STARRING: Hugh Jackman, Live Schreiber, Dominic Monaghan

2009, 107 Minutes, Directed by:
Gavin Hood

X-Men Origins: Wolverine is everything one would expect from an X-Men movie, but unfortunately it cannot entirely escape its, er, origins as a prequel.

“I’m going to shoot Wolverine point blank with some adamantium bullets. It won’t kill him, but he’ll forget everything that has happened to him!” the villain snarls.
“Why?” a sidekick wants to know.
“Because this is a prequel, damn it!” the villain replies. “And we all know that Wolverine suffers from memory loss and has no idea of how he got to be Wolverine at the start of the first X-Men movie !”
And so he does . . .

Like most prequels a feeling of why? hangs in the air. If you had seen X-Men and X2 then you’d more or less have an idea how things pan out towards the end. Also, Wolverine is one of the more charismatic Marvel comic book characters and probably doesn’t really need a back-story or origin tale when one thinks about it. Fortunately the whiff of prequel pointlessness doesn’t distract too much from onscreen proceedings. Wolverine remains a fun comics outing that’ll probably have you going “that was okay” as you leave the cinema.

The movie kicks off unexpectedly in 1854. A young Logan (Wolverine) kills a man whom he believes to be the murderer of his father. It turns out that Logan is a mutant who has sharp bony claws protruding from his knuckles at will. Pretty cool, plus he is very strong, has acute animal senses and can recover from almost any injury. Logan’s brother Victor (Sabretooth) also happens to be a mutant who has, um, very long fingernails. That and - like the Immortals in the Highlander movies and Tom Cruise - they seem to be stuck in their thirties forever.

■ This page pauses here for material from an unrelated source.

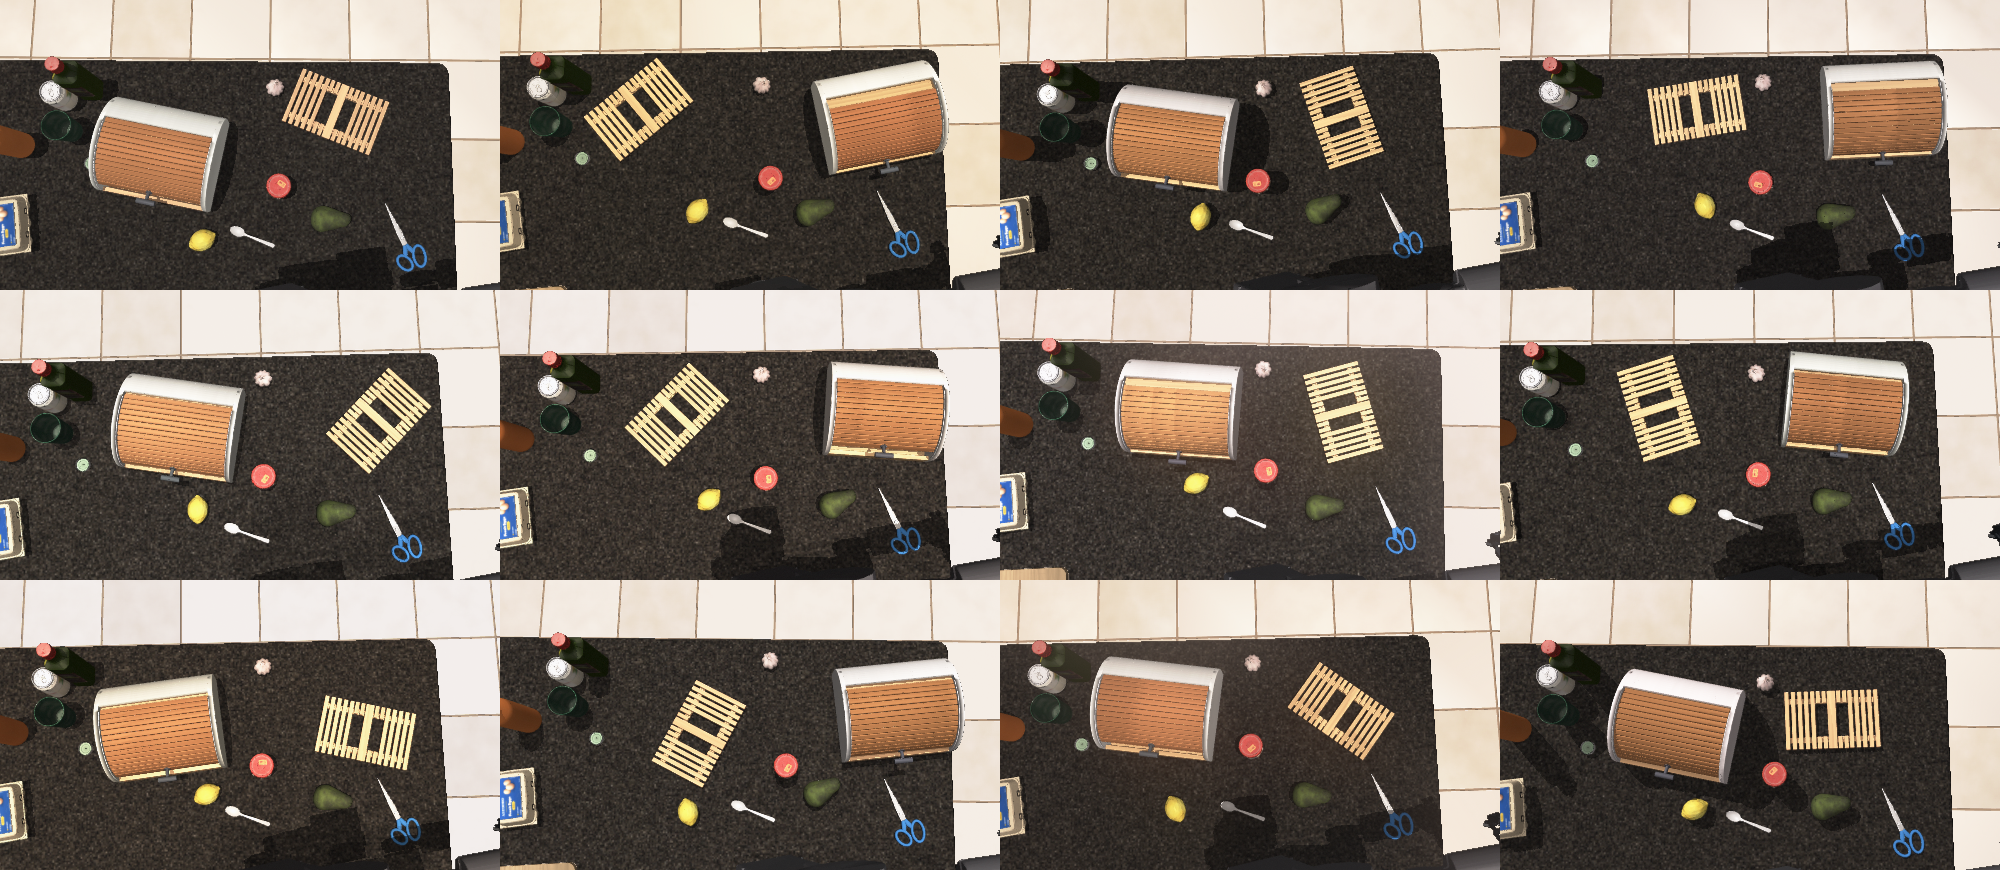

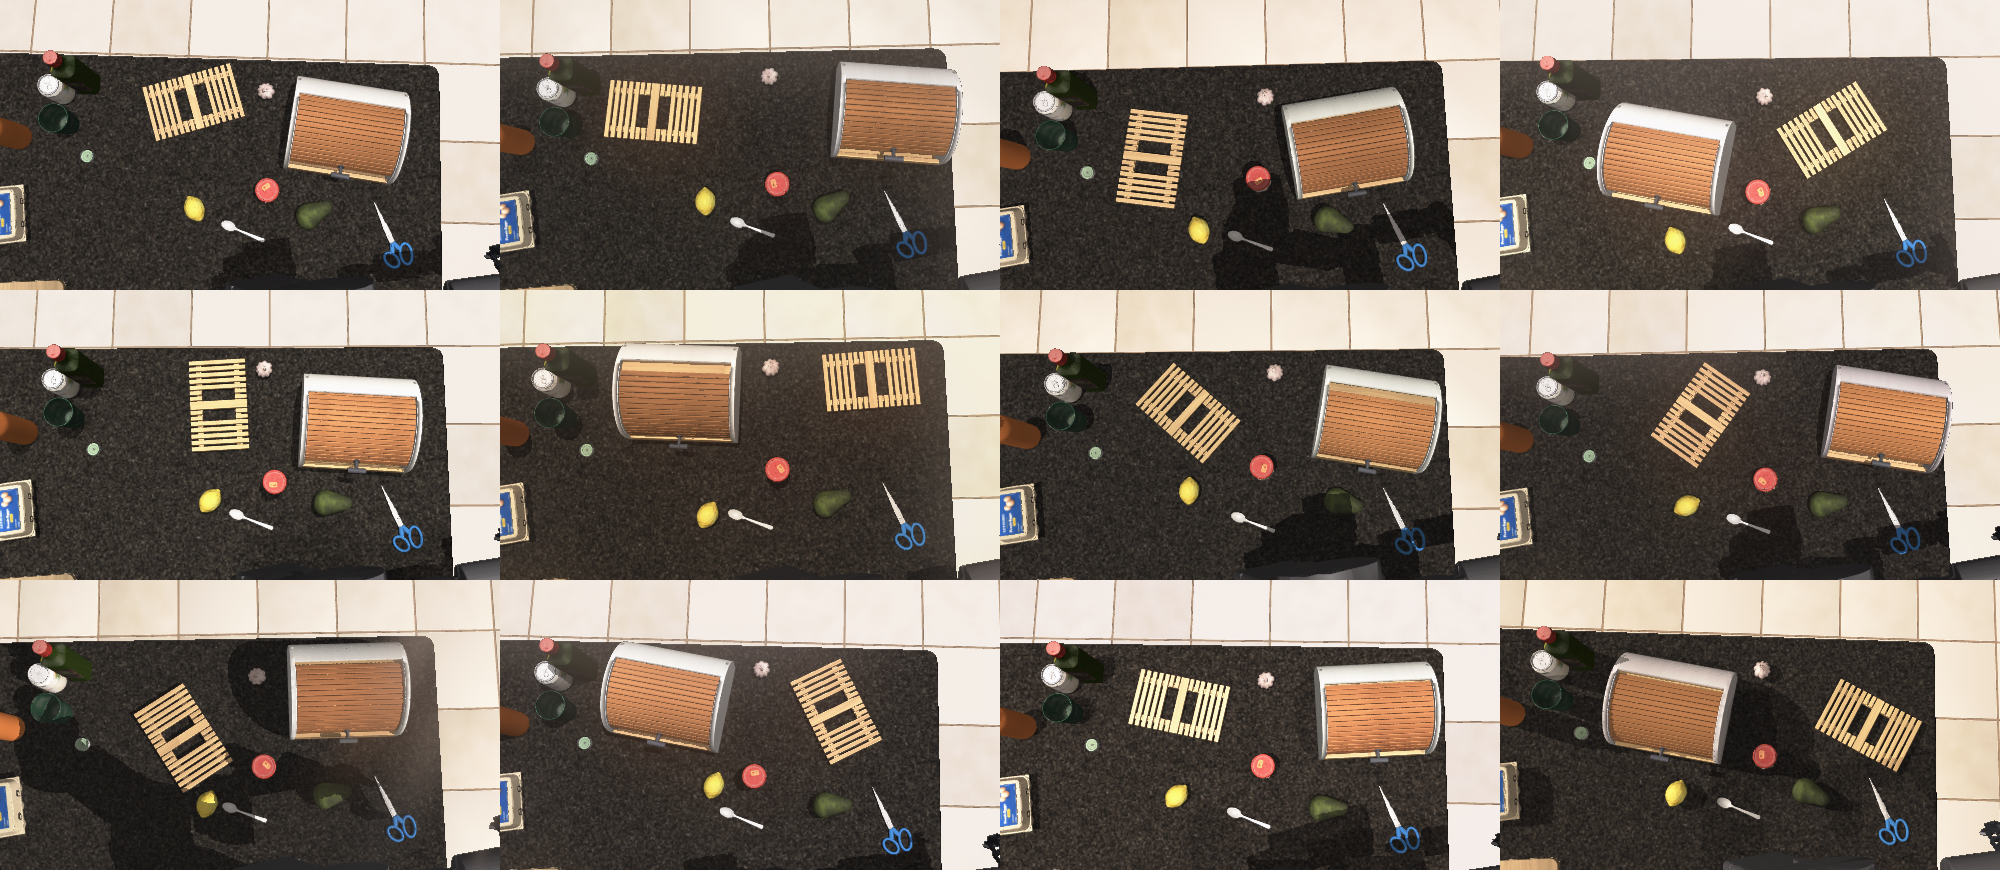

"The climax is sadly on the, um, anticlimactic side . . ."

Wanted for the man’s murder, they flee together and do what any mutant with animalistic super-powers would do: join the army and fight in “normal” people’s endless wars. Thus in an opening credit sequence similar to the one in the recent Watchmen we watch Wolverine and Sabretooth fight in countless wars: the American Civil War, the Great War, World War II, and Vietnam. (Actually it is kinda depressing just how many wars there have been throughout the ages. Only the dead have seen the end of war, as Plato said.) Wolverine (Hugh Jackman) is however getting tired of all the endless bloodshed whilst his brother Sabretooth (Liev Schreiber) is however acquiring a taste for all the senseless violence.

Following an altercation during the Vietnam War both brothers are recruited by the government to become part of a top secret, Black Ops squad consisting of super-powered mutants. But Wolverine has had enough and after the squad executes some Nigerian villagers he quits. No-one simply quits however and six years later it would seem that Sabretooth has gone rogue and is gunning for former members of the squad and Wolverine is next on his list of targets . . .

There is at least one eye-popping action sequence (involving Wolverine battling a helicopter and two armored vehicles) that will leave a silly grin on your face. An early sequence involving the mutant squad tackling a Nigerian crime lord is also fun. South African director Gavin Hood (Tsotsi) may not have any experience with mega-budget blockbusters, but he stages the various action sequences well. Thankfully there are no Michael Bay-style shaky cam editing and Hans Zimmer hammering you on the head soundtrack music.

The ending is unfortunately on the anticlimactic side as Wolverine and Sabretooth together fight a mutant with various super-powers “taken” from other mutants (a bit like Sylar in Heroes one supposes). The finale doesn’t quite hang together that well and also suffers from leaps in plot logic. It’s as if the writers didn’t know what should happen next.

Wolverine boasts some neat special effects, some decent acting and, best of all, it runs for less than two hours unlike some recent bloated, butt-numbingly long super-hero epics (we’re looking at you here, Spider-man 3). It is everything you’d expect, but at the back of one’s mind there is still a nagging voice that perhaps the material would have worked better as a standalone movie instead of a prequel. Perhaps next time. Hopefully X-Men Origins: Wolverine won’t be a once-off and we’ll get to see Hugh Jackman in action again in a future Wolverine installment . . .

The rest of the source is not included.